Keywords: 6-phosphofructo-l-kinase ; development ; heart ; muscle ; metabolic regulation ; isozymes

Source: Springer Online Journal Archives 1860-2000

Topics: Biology , Chemistry and Pharmacology , Medicine

Notes: Abstract During postnatal development, the subunit compositions of the 6-phosphofructo-l-kinase isozyme pools of heart and skeletal muscle are known to change. The isozyme pools from fetal muscle were composed of the L-type (60%), and M-type (36%) and C-type (4%) subunits and the isozymes from fetal and early neonatal heart contain nearly equal amounts of all three subunits. During postnatal development of both tissues, the proportion of the M-type subunit increases until it is the only type present in adult muscle and the major subunit in adult heart (7507o). The isozyme pool from fetal muscle exhibit a decreased affinity for fructose-6-P and a greater susceptibility to ATP inhibition compared to the M-rich isozymes which are subsequently present. The isozyme pools from fetal and early neonatal heart, if compared to the M-rich isozymes which are present later during heart development and to the fetal muscle isozymes, exhibited the least affinity for fructose-6-P and the greatest susceptibility to ATP inhibition.
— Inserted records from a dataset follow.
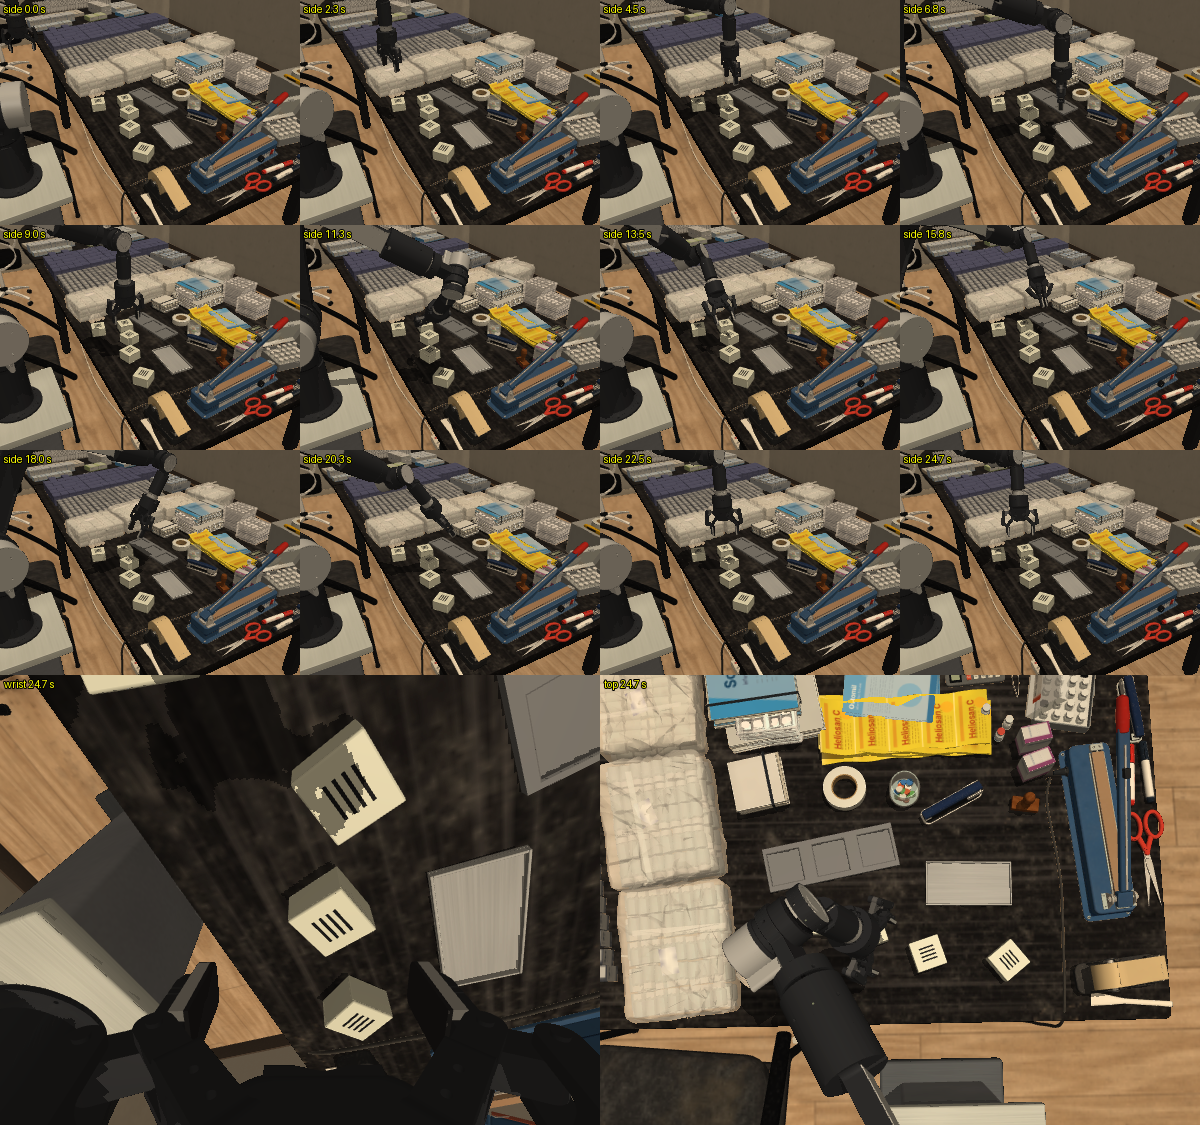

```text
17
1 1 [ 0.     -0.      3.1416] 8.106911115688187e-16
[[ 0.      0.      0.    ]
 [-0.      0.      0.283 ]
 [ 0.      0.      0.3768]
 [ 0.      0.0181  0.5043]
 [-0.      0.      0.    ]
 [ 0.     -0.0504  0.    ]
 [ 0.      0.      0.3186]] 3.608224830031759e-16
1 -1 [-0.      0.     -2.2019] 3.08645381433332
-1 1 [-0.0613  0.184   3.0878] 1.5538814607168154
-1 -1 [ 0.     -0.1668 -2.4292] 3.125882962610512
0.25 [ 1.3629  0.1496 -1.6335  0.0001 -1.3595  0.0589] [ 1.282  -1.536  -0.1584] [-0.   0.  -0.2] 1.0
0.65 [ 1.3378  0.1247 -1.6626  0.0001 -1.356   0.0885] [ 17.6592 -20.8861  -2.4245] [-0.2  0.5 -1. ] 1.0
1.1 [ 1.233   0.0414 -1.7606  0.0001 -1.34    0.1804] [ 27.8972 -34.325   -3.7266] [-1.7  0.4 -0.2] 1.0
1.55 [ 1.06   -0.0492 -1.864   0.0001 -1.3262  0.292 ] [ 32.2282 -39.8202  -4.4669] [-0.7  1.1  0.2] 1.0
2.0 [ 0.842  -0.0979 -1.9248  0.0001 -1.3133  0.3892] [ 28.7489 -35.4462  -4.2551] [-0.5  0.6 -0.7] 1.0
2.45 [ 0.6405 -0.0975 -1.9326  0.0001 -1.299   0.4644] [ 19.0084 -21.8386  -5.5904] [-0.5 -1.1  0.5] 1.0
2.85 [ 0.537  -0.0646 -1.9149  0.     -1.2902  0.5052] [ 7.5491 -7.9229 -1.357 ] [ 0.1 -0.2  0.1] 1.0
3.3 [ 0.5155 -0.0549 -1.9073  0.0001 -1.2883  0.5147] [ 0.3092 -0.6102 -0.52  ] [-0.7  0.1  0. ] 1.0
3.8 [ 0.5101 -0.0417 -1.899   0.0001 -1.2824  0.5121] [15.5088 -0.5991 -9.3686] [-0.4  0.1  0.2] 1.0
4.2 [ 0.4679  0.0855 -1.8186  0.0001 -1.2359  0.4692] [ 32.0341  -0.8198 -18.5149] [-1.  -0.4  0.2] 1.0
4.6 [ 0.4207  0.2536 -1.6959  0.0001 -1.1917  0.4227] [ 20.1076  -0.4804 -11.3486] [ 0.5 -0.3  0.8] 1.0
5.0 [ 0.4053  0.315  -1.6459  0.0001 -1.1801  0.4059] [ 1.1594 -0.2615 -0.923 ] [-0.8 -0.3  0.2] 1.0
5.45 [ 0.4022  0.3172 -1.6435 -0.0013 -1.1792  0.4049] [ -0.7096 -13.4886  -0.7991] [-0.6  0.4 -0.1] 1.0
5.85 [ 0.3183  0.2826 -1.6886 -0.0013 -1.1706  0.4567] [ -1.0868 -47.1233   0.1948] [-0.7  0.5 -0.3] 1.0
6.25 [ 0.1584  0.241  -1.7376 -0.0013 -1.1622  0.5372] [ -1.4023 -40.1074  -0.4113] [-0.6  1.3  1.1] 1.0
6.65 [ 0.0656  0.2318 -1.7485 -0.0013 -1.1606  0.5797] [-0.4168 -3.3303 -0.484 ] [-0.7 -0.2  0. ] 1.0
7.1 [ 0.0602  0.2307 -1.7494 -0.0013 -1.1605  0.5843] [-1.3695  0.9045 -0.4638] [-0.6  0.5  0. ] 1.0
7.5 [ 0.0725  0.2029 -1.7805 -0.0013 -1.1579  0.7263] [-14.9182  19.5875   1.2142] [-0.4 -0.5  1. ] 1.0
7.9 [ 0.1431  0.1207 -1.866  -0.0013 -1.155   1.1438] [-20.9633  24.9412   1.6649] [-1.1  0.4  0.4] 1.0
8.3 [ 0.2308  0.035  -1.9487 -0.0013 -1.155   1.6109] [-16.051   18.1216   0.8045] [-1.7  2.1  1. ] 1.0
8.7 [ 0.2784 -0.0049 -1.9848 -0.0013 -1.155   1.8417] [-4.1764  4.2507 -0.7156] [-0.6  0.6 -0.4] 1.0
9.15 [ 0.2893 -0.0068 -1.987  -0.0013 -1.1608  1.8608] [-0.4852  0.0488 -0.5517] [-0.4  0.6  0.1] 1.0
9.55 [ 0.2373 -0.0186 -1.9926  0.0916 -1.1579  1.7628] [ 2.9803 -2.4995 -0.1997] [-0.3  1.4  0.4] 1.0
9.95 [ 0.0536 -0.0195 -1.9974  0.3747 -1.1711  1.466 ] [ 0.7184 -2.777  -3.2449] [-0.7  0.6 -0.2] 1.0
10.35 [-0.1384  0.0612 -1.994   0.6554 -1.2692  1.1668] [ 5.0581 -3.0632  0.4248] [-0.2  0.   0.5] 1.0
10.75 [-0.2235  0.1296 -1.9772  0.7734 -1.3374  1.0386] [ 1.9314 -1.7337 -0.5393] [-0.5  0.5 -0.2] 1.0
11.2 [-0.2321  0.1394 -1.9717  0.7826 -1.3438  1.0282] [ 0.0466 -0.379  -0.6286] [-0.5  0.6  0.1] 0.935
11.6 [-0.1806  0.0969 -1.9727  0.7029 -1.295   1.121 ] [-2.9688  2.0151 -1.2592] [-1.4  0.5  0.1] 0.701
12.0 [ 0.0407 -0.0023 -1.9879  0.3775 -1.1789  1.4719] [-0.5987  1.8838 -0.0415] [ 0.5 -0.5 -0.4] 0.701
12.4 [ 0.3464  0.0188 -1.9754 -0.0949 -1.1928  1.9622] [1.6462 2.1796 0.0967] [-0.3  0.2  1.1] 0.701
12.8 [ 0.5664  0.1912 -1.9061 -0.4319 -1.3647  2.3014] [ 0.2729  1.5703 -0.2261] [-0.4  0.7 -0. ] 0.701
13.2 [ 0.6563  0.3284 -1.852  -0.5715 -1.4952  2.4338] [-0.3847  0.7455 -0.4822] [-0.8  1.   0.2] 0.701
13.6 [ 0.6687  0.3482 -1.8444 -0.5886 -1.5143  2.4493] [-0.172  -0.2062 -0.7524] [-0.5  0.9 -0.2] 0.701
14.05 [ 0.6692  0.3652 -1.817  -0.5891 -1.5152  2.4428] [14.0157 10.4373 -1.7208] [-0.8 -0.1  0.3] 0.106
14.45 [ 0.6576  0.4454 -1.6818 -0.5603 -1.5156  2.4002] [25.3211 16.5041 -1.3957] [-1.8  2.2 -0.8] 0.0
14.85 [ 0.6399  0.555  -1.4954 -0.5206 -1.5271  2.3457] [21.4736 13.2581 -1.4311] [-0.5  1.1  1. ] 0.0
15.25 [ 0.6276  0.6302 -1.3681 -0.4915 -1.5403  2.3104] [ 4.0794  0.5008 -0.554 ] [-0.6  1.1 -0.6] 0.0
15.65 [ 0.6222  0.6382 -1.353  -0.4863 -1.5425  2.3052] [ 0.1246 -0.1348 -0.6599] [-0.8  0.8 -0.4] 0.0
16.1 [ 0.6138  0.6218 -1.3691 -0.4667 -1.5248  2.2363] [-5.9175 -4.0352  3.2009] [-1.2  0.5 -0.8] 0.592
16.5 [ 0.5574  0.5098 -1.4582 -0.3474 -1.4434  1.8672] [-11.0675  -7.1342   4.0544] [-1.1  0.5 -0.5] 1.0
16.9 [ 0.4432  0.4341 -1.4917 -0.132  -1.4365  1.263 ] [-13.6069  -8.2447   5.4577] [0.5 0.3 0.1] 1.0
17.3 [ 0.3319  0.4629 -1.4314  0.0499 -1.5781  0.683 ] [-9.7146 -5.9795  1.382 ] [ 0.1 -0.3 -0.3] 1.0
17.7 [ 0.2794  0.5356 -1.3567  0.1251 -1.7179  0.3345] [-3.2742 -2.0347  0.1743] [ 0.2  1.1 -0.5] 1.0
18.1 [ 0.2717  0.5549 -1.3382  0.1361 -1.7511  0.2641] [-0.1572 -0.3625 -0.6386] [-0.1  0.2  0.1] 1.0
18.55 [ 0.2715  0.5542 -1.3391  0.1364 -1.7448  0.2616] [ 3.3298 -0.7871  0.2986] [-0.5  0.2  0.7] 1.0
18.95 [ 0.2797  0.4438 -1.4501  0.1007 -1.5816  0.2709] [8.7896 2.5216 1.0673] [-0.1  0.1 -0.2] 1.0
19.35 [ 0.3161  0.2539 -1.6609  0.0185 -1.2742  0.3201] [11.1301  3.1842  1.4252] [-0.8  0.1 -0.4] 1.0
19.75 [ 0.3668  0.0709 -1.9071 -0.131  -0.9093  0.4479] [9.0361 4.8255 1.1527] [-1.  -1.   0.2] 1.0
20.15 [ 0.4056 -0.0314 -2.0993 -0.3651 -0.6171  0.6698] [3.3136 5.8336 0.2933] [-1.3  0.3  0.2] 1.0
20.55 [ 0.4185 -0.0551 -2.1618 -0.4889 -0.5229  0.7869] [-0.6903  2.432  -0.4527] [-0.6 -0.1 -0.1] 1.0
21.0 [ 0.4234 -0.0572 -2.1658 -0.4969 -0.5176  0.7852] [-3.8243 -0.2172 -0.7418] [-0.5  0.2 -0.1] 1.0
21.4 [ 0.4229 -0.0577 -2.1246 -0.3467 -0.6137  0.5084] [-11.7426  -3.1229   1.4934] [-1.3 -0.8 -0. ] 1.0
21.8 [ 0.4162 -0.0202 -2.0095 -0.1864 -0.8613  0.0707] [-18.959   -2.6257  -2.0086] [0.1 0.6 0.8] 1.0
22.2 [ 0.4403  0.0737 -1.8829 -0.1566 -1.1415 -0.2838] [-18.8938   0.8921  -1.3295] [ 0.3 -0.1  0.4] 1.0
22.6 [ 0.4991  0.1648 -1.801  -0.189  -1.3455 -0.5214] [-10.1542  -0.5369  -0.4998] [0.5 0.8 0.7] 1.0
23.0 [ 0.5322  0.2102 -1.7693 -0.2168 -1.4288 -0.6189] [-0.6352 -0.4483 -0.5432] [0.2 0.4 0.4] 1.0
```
Comparison of the isozyme pools containing little or no C-type subunit with those from fetal and early neonatal heart clearly indicates that the presence of substantial levels of the C-type subunit imposed a decreased ability for fructose-2,6-P2 to both lower affinity for fructose-6-P and antagonize sensitivity to ATP inhibition. Although still not thoroughly appreciated, it appears that the changing nature of the isozyme pools in these tissues permits regulation of glucose metabolism in a manner which allows efficient utilization of nutritional opportunities and which adequately meets the energy requirements of each tissue at different stages of development.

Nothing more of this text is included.